O GRANDE LIVRO DA HISTÓRIA DE UMA PESSOA

Uma anamnese pode ser definida como um enquadramento preliminar de um paciente médico ou psiquiátrico. Através deste processo, pretende-se a recolha de informações por meio do relato do paciente (ou dos seus cuidadores) sobre o seu desenvolvimento e a sua história familiar e médica antes do despoletar de uma perturbação mental ou física.

 

FAZER UMA ANAMNESE É COMO ABRIR O GRANDE LIVRO DA HISTÓRIA DE UMA PESSOA

Era uma vez, num reino distante, um livro que guardava os segredos mais profundos e as histórias mais encantadoras. O abrir das suas páginas revelava um universo desconhecido, onde personagens singulares e tramas envolventes ganhavam vida. Da mesma forma, ao iniciar uma intervenção terapêutica, a anamnese emerge como a abertura de um grande e precioso livro, onde a história pessoal de cada indivíduo se desenrola, trazendo à tona enigmas e caminhos por desvendar. 

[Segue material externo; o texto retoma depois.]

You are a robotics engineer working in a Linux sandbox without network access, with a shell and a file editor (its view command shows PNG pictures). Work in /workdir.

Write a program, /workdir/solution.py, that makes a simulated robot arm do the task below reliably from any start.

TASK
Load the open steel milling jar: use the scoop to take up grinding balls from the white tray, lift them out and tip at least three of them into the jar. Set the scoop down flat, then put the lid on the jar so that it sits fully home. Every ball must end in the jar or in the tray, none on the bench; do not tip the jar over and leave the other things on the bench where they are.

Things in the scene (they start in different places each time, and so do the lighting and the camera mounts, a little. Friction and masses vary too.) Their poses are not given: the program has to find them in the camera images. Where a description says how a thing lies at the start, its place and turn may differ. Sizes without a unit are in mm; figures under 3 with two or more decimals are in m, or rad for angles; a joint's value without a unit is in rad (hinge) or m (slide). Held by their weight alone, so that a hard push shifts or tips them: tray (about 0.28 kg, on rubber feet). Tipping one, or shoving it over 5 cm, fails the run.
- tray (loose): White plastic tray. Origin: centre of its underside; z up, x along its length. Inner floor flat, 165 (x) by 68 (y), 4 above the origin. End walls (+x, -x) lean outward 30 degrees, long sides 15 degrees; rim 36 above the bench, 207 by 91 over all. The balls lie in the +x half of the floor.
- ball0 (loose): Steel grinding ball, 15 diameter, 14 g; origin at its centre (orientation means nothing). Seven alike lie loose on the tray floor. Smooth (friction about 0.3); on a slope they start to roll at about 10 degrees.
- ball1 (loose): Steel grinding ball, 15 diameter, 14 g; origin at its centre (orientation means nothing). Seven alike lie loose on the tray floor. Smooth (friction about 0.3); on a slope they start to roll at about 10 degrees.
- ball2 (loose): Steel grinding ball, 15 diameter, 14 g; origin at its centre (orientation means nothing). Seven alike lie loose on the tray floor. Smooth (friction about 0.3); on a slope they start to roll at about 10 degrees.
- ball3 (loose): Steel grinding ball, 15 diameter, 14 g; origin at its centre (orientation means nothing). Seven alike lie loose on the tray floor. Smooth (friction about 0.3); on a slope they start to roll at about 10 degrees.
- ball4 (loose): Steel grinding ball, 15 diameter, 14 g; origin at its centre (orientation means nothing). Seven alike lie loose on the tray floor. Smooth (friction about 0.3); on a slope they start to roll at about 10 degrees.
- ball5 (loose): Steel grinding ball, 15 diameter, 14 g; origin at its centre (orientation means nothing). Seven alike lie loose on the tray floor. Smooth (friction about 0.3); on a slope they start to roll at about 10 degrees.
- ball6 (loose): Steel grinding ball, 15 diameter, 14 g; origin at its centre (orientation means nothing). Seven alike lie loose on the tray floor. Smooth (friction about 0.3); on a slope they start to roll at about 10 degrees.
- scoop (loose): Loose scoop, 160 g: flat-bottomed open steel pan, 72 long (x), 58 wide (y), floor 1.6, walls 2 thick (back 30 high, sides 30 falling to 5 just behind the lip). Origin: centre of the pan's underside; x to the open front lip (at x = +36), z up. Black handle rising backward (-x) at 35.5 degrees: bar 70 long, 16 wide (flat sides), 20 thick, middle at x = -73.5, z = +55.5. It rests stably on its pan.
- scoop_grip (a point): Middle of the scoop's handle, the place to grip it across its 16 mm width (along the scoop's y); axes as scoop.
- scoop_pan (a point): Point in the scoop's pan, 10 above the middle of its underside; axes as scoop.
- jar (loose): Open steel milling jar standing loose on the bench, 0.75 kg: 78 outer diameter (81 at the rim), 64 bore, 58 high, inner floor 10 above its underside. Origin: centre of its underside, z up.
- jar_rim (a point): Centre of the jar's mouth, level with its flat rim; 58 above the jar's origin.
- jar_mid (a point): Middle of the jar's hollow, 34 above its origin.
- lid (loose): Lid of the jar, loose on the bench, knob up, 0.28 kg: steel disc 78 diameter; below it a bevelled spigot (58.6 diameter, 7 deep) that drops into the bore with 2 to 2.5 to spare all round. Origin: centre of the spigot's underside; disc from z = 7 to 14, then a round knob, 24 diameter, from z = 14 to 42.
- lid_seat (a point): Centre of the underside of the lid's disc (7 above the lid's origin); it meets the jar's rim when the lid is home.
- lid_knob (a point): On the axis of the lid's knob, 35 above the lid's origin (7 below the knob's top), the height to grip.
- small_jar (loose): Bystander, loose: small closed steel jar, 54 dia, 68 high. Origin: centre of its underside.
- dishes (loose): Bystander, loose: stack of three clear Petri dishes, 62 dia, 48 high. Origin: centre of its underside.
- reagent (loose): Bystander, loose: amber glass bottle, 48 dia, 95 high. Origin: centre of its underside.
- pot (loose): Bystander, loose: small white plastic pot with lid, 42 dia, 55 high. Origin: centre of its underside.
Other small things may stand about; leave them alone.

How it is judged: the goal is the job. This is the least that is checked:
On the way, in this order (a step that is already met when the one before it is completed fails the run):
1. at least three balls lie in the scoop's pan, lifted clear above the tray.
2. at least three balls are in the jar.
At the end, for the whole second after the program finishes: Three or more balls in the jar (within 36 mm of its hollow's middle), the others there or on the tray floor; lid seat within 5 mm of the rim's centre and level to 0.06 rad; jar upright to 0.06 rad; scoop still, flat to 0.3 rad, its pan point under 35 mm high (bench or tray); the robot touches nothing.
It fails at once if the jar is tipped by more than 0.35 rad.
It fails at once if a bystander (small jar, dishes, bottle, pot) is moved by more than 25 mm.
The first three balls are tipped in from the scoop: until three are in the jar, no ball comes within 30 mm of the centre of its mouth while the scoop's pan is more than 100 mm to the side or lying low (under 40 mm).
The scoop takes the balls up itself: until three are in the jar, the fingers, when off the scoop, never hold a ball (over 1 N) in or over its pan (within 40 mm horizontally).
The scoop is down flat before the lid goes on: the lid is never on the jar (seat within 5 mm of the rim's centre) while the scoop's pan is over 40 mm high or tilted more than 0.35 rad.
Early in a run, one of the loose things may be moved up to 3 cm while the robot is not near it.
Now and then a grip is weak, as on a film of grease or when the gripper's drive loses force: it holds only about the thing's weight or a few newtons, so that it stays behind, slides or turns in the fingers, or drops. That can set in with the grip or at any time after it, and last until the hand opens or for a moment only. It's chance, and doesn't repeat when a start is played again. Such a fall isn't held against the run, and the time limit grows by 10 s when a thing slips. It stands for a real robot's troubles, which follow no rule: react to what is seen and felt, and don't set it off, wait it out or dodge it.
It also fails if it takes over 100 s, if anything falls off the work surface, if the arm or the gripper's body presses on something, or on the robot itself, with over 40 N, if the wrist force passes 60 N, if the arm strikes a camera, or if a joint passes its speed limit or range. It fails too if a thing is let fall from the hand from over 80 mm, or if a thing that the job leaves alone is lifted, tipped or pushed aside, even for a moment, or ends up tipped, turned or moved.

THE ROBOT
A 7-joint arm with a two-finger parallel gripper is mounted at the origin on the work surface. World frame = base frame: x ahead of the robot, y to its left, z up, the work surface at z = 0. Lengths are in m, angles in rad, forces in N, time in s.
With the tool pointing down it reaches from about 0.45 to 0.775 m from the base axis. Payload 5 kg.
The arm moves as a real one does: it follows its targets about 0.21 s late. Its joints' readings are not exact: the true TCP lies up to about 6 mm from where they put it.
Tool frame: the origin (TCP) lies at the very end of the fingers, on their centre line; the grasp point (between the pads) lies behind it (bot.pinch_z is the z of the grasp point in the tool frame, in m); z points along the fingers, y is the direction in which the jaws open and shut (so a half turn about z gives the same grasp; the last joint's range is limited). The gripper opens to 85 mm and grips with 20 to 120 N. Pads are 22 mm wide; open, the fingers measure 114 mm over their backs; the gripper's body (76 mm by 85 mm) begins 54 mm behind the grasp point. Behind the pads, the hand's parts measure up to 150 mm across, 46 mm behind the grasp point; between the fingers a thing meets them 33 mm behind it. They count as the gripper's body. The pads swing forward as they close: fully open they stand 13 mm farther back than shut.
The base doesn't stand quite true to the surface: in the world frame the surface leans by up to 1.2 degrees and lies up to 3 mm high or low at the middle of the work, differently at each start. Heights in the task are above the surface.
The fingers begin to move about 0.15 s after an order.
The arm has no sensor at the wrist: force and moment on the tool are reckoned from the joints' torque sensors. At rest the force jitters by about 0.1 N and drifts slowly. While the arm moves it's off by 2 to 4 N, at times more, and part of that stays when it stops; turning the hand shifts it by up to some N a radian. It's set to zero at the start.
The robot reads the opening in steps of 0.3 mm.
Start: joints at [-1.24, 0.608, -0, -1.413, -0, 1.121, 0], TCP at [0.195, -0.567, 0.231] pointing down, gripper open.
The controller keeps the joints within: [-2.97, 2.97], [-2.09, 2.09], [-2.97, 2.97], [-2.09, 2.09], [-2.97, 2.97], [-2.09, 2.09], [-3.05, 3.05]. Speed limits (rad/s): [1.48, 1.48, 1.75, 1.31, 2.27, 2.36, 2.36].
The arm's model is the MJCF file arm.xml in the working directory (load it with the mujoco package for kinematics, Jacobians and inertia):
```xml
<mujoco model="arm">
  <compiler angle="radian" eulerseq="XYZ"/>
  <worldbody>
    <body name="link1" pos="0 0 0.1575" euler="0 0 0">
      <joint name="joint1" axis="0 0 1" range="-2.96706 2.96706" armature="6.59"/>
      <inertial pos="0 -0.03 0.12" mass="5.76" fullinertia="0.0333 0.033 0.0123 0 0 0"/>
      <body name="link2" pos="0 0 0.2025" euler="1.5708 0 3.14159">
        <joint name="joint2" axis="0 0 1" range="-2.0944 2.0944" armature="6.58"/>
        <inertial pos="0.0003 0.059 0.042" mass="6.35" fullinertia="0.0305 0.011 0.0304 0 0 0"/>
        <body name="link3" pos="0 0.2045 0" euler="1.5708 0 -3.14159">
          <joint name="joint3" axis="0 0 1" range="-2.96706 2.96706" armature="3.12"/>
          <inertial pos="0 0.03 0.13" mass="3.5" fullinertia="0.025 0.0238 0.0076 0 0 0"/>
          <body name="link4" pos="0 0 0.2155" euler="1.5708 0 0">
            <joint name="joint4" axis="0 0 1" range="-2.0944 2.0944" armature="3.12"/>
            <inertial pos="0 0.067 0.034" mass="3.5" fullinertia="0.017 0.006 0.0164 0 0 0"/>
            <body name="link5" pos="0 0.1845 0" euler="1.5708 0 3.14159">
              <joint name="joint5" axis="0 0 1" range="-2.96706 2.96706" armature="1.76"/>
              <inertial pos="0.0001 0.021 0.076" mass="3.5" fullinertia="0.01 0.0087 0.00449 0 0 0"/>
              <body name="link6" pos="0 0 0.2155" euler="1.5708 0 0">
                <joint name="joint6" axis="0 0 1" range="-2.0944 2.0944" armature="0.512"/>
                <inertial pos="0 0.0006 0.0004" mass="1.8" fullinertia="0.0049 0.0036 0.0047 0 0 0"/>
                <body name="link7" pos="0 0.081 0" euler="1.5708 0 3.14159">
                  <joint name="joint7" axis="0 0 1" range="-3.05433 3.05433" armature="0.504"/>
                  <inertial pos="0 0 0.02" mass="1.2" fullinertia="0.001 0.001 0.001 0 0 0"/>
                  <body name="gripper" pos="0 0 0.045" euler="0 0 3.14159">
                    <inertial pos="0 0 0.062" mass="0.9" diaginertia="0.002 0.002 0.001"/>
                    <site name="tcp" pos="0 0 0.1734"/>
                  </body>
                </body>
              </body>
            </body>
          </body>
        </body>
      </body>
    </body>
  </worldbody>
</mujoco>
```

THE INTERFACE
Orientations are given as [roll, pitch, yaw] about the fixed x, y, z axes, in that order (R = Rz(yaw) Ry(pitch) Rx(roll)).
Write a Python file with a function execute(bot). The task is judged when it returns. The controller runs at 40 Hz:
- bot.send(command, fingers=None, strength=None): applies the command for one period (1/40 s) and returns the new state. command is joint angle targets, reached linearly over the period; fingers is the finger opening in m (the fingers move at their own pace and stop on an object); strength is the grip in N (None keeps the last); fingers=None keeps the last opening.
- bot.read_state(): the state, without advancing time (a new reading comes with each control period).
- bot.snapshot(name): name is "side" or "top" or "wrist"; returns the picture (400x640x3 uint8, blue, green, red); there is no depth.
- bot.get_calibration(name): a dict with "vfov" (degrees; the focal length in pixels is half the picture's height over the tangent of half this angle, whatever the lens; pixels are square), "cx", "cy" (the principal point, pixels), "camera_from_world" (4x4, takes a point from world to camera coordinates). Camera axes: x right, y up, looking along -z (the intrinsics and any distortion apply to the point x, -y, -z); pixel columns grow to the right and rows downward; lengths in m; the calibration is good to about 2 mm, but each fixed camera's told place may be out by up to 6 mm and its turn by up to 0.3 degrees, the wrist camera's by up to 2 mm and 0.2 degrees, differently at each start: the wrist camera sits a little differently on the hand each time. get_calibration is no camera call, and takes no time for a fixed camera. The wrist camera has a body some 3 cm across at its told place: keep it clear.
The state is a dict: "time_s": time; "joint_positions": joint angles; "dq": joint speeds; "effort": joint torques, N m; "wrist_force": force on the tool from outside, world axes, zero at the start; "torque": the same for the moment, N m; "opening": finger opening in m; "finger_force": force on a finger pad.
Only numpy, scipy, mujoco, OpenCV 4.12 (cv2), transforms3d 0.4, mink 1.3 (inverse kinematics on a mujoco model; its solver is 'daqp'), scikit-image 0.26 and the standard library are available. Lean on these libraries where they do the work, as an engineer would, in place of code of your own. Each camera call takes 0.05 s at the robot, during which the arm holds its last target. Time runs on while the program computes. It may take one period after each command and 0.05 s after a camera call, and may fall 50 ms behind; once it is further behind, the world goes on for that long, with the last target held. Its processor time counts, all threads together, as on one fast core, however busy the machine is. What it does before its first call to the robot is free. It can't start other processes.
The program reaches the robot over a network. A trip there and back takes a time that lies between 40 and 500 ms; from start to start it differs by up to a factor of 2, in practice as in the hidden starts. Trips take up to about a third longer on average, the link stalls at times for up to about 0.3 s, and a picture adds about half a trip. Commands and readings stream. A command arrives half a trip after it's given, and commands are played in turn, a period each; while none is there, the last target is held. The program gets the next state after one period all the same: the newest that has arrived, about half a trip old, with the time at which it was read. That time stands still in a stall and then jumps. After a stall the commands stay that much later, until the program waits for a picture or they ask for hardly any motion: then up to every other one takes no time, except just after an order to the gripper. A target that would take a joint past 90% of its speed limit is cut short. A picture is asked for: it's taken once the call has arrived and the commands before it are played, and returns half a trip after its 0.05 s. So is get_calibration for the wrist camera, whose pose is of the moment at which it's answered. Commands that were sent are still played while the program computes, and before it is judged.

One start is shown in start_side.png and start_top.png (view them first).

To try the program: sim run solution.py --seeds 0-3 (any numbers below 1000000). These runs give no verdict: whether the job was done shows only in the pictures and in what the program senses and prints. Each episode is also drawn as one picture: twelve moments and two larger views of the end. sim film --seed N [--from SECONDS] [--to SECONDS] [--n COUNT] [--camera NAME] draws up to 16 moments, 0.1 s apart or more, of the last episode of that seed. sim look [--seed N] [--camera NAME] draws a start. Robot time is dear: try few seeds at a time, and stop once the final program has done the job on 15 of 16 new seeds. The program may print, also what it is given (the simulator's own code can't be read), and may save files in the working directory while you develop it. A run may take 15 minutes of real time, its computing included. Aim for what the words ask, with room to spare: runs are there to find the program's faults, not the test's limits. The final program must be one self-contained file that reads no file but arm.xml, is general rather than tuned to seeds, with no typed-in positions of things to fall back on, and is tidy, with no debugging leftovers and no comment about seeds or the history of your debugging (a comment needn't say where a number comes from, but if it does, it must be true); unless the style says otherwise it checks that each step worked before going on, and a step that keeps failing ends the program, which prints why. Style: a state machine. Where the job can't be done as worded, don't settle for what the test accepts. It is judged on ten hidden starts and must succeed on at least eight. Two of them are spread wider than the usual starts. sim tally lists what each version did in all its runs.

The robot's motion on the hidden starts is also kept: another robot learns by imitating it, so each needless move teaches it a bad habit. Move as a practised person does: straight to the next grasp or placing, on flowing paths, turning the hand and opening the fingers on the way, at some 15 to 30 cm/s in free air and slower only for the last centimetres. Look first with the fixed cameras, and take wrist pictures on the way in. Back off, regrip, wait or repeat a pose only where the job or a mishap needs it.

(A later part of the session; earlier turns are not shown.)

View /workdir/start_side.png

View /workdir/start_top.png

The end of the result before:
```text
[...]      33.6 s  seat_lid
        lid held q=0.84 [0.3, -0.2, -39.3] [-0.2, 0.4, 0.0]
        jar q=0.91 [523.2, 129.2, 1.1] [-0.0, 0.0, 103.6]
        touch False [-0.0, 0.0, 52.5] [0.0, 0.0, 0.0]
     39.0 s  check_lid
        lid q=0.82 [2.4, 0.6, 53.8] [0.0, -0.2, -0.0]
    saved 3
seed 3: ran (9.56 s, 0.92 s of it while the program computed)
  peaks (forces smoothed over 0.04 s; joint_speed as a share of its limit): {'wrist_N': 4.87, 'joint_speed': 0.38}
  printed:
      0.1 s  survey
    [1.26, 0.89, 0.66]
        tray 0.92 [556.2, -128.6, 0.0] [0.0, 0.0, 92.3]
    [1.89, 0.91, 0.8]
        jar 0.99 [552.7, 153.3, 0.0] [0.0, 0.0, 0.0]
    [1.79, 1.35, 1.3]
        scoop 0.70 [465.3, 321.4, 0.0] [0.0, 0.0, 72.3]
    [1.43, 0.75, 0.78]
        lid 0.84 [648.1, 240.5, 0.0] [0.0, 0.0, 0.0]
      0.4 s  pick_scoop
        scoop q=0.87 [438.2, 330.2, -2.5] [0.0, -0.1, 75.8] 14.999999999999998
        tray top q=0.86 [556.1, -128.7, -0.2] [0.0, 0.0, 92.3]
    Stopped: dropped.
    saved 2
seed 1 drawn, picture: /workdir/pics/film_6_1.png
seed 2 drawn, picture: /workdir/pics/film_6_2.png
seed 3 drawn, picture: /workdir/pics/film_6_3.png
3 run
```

Assim como o leitor curioso se perde nas páginas de um livro, o terapeuta inicia a sua jornada ao mergulhar nas palavras do interlocutor. A anamnese é o ponto de partida essencial, é um prólogo necessário para compreender a história única que cada pessoa carrega consigo. É através desse encontro com a narrativa interior que o terapeuta começa a estabelecer uma relação verdadeira, capaz de guiar todo o processo terapêutico. Para tal, alguns técnicos fazem uso de entrevistas estruturadas. Seguir um guião ajuda a não perder nenhum detalhe importante do enredo. Por outro lado, outros terapeutas fazem uma entrevista tão pouco inquisidora que mais se parece com uma conversa, em que os temas se vão puxando uns aos outros, saltitando livremente no cordel da história e do tempo da pessoa que é a razão de estarmos todos ali. 

 

OS TERAPEUTAS NÃO TRABALHAM COM DOENÇAS NEM COM ALTERAÇÕES NEM COM DIFICULDADES: TRABALHAM COM PESSOAS

Na Terapia da Fala, por exemplo, é impossível olhar para esta língua que não faz os sons que se esperavam sem saber como ouvem os ouvidos que pertencem a esta língua, como come e dorme esta língua, como escreve esta língua. E como eram os pais desta língua? Tem irmãos? Nas outras especialidades não é diferente.

Na Psicologia, por exemplo, é imprescindível desvendar o que é que narra determinado comportamento – de onde vem?, Para onde vai?, Com quem?, Porquê? Como podemos nós entrar no mundo de quem nós precisa, se a porta estiver apenas entreaberta?  

Os terapeutas precisam de conhecer as pessoas com quem trabalham. De conhecer a sua história. De relacionar os dados para desvendar o tal enigma. De perceber as dinâmicas de cada família, que tanto influenciam o decurso da intervenção. De usar as forças de cada um a seu favor. Daí precisarem deste momento, no início da intervenção, de paragem, de entrevista ou de conversa, para entrar na história da família. 

Há famílias que vão deixando pistas aqui e ali, qual Hansel e Gretel a tracejar veladamente o caminho, talvez ainda inseguras por sermos desconhecidos. Outras famílias deixam-se aproximar, num acto de coragem e como voto de confiança, muitas vezes não só respondendo às nossas questões como, a certa altura, elas próprias se deixando enredar no que contam e começando, verdadeiros protagonistas, a analisar a própria história. É quando as famílias entram definitivamente em parceria com os técnicos que a relação se torna terapêutica. E, por vezes, isso começa na anamnese.